Sport : Mentale Ressourcen

Arsenal schlägt nach dem Aus in der Champions League Liverpool

Raphael Honigstein

London. Fall und Wiederauferstehung liegen im Fußball nahe beisammen, besonders an Ostern, wenn einen der wahnwitzige Spielplan in England in neun Tagen durch vier Spiele hetzt. Nach dem bitteren Aus von Arsenal in FA-Pokal und Champions League hatten nicht wenige Experten am Freitag mit einer neuerlichen Pleite gerechnet, doch Arsenal bleibt mit dem 4:2-Sieg gegen den FC Liverpool ungeschlagen an der Tabellenspitze – und der designierte Meister.
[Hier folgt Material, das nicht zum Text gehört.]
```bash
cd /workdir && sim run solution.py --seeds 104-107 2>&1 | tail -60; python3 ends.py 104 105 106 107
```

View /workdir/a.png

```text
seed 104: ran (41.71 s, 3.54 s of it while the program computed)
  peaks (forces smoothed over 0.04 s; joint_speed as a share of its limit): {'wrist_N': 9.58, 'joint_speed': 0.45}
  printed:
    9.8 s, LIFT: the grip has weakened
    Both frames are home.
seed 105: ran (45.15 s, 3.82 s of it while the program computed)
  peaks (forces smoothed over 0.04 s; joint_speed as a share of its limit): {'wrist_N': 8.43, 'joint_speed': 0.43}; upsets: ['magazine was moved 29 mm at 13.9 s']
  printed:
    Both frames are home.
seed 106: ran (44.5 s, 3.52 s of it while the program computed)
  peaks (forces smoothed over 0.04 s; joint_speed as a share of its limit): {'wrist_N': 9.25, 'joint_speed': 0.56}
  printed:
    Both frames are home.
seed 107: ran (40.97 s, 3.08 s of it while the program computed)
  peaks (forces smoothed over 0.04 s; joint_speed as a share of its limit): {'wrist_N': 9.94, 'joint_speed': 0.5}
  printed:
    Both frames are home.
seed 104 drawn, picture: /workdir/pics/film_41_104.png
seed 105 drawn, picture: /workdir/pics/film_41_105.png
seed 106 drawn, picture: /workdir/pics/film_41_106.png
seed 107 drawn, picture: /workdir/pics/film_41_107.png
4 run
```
In einer begeisternden Partie waren die Gäste durch einen Kopfball von Sami Hyypiä früh in Führung gegangen (5.). Arsenal brauchte, vom Gegentreffer verunsichert, eine knappe halbe Stunde, um den Glauben an die eigene Genialität zurückzuerlangen; nach dem ersten vernünftigen Angriff scheiterte Freddy Ljungberg aus spitzem Winkel an Jerzy Dudek (26.). Michael Owen lupfte den Ball im Gegenzug über Jens Lehmann und den Kasten, doch als Liverpool noch ein nicht geahndetes Foul an Dietmar Hamann reklamierte, schickte Robert Pirès den überragenden Thierry Henry mit einem feinen Pass in den Strafraum, und der Franzose schob das Leder durch Dudeks Beine ins Tor (31.) Arsenal kontrollierte jetzt das Geschehen, aber Gérard Houlliers Mannschaft schlug überraschend zurück: Owen verwertete Steven Gerrards präzisen Steilpass (42.).
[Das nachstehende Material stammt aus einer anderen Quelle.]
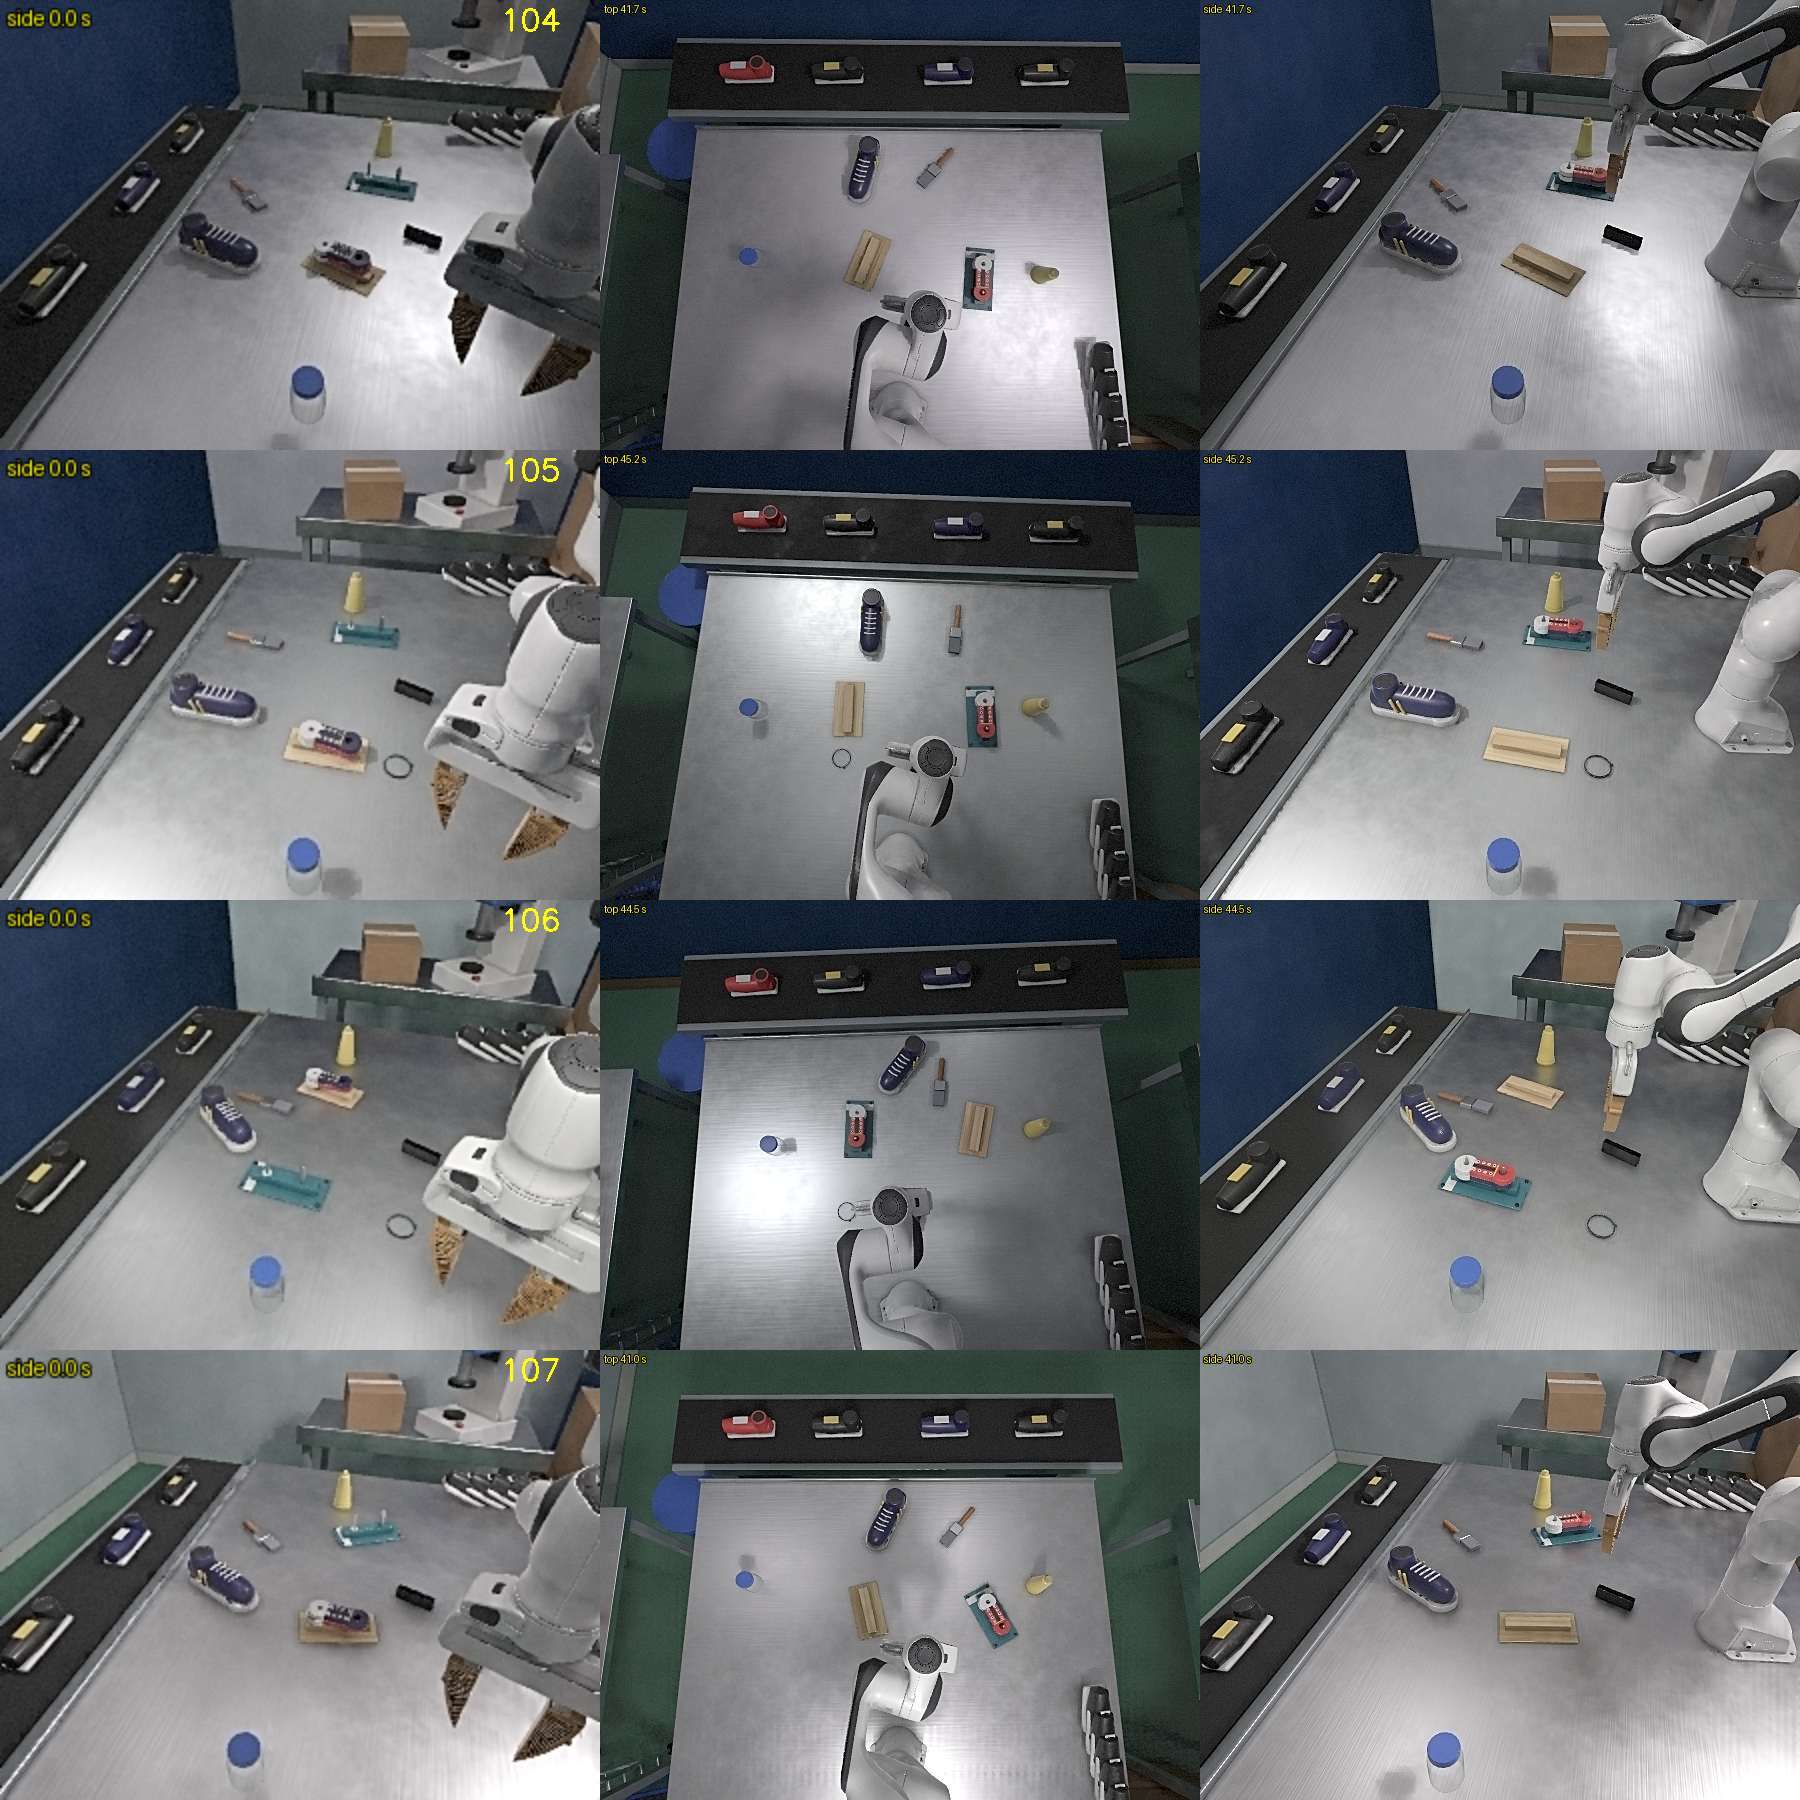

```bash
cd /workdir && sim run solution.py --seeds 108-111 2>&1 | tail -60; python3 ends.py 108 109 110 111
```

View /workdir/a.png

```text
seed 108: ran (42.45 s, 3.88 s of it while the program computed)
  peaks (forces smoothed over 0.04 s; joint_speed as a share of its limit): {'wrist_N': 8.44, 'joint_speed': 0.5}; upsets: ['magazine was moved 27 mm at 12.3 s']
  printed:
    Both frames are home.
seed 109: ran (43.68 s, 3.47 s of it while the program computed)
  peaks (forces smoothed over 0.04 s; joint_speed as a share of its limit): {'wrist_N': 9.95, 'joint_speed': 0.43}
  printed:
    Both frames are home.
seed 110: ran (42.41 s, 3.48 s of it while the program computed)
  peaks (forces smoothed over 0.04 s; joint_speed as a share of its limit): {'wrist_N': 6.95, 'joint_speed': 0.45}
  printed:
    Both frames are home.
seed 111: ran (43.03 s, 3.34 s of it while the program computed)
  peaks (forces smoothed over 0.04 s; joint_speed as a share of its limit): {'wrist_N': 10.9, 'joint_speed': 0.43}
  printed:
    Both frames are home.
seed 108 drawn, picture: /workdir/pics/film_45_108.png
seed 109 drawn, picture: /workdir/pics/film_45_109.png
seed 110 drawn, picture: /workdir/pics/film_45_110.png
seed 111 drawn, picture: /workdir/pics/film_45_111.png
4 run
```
Was immer Arsène Wenger seinen Männern in der Halbzeit gesagt haben mag, es wirkte. Pirès schloss einen wunderbaren Spielzug mit dem Ausgleich ab (49.), nur eine Minute später brachte Henry sein Team mit einer sagenhaften Einzelaktion erstmals in Führung. Der Franzose nahm den Ball kurz hinter der Mittellinie auf, ließ drei Spieler ins Leere grätschen und auch Dudek keine Chance. Liverpool erholte sich von diesem Doppelschlag nicht mehr. Arsenal ergötzte sich am eigenen Direktspiel, die Selbstzweifel waren vergessen.

Der vierte Treffer fiel zwangsläufig, Henrys Hattrick nach Bergkamps Vorlage (78.) – sein 37. Tor in der Saison – krönte eine großartige Partie des Stürmers und eine selbst für Wenger „überraschend starke“ Mannschaftsleistung „Er ist der beste Stürmer der Welt“, sagte Houllier, dessen Liverpool nach der Niederlage weiter um die Champions-League-Qualifikation bangen muss. Wenger konnte dagegen sein „außerordentliches Team“ loben, das „mit dem Rücken zur Wand“ Mannschaftsgeist und „mentale Ressourcen“ gezeigt habe. Vor Chelseas Match am heutigen Samstag gegen Middlesbrough steht man mit sieben Punkten Vorsprung an der Tabellenspitze.